Yesterday, the OECD released a new study of mobile pricing and the CBC interpreted it with a leadoff paragraph saying
The average Canadian cellphone user is paying among the highest bills in the developed world, according to a new international study.
Actually, the OECD study said nothing of the sort.
What the OECD study said was that in their mythical world, if the average Canadian used their mobile phone the way they constructed an average handset user, we would be paying rates that are higher than most European countries, but less than Americans. The OECD service definitions should cause serious researchers to laugh.
There are so many problems with the OECD study that I am troubled with where to begin. To start with, the OECD defines a light user as someone who uses their phone for one minute a day (30 minutes a month) and sends a text a day, plus an extra one each week. In OECD-land, a medium user is someone with 65 minutes per month and 12 texts per week while a heavy user is 140 minutes per month and 55 texts per month. The OECD says our heavy users pay about $42 per month.

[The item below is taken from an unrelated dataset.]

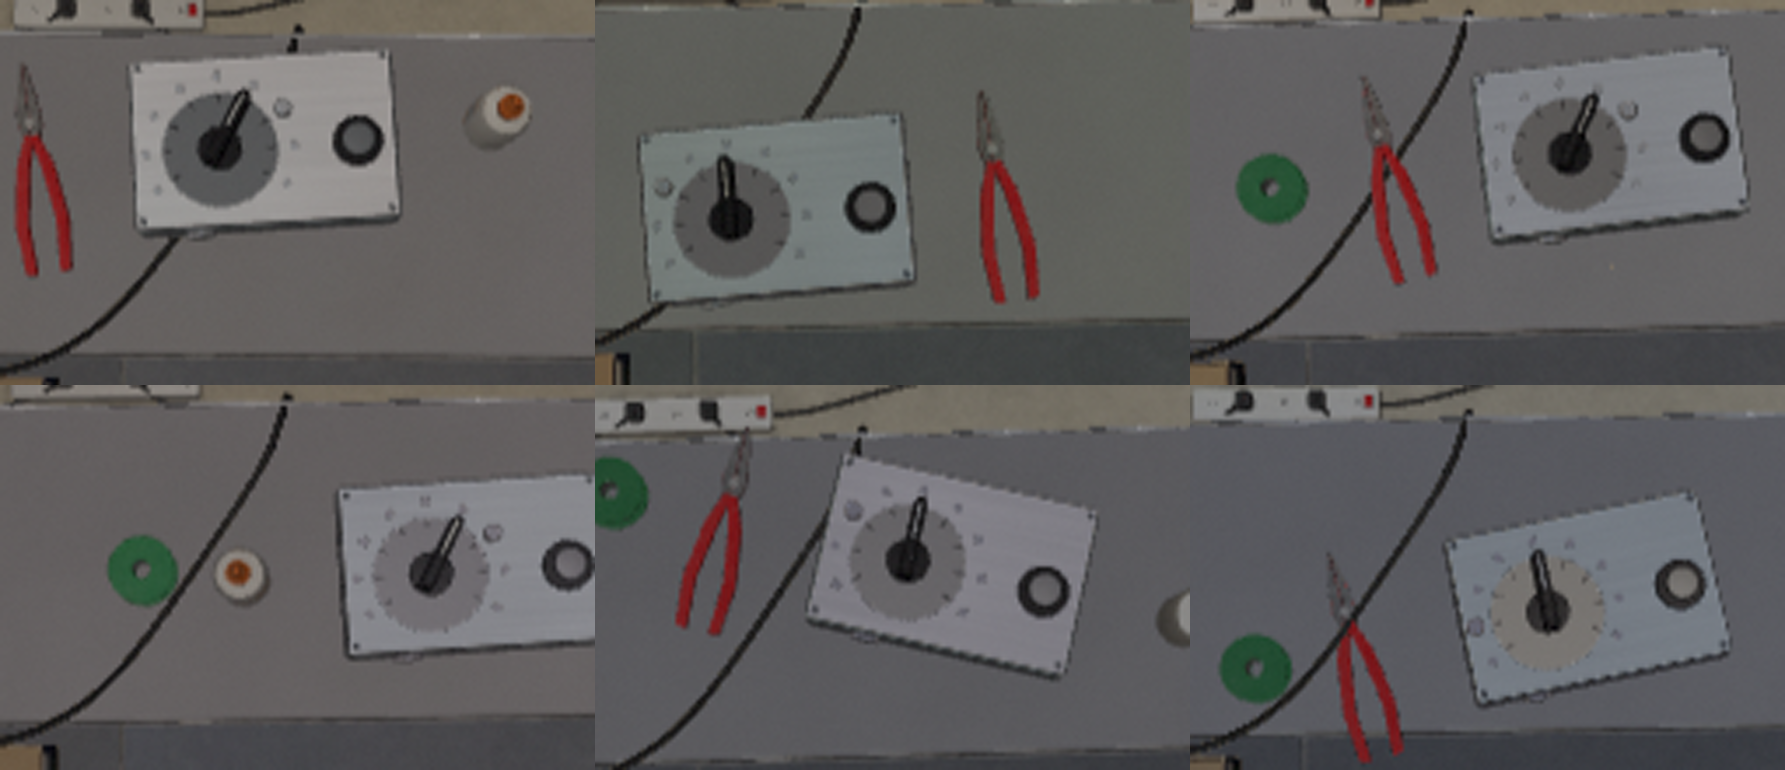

Well guess what Canada, our average users are actually using way more than double the OECD model of heavy users. According to Rogers recent financials, their average monthly minutes of use was 604 – more than 4 times the OECD heavy user. Bell and TELUS average customers weren’t as high but were still well off the charts by OECD standards (316 and 402, respectively).
Of course an explanation for these numbers also reveals the most significant flaw in interpreting the OECD figures. The OECD doesn’t look at users costs, they look at phone costs. And since so many European users have more than one phone, the average European user is paying more than one bill. When you normalize the data to consider those supernormal penetration rates, suddenly you start to understand what is really going on.
If you have penetration rates of more than 150%, who do you think is paying the bill for the extra phones?
I won’t even get into the fact that outside of Canada and the US, it costs the caller an outrageous premium to call a mobile handset. Those costs, incurred by the caller, were ignored by the OECD. I’d call that a cost of mobile.
Oops.
Of course, in depth analysis won’t produce as eye catching a headline.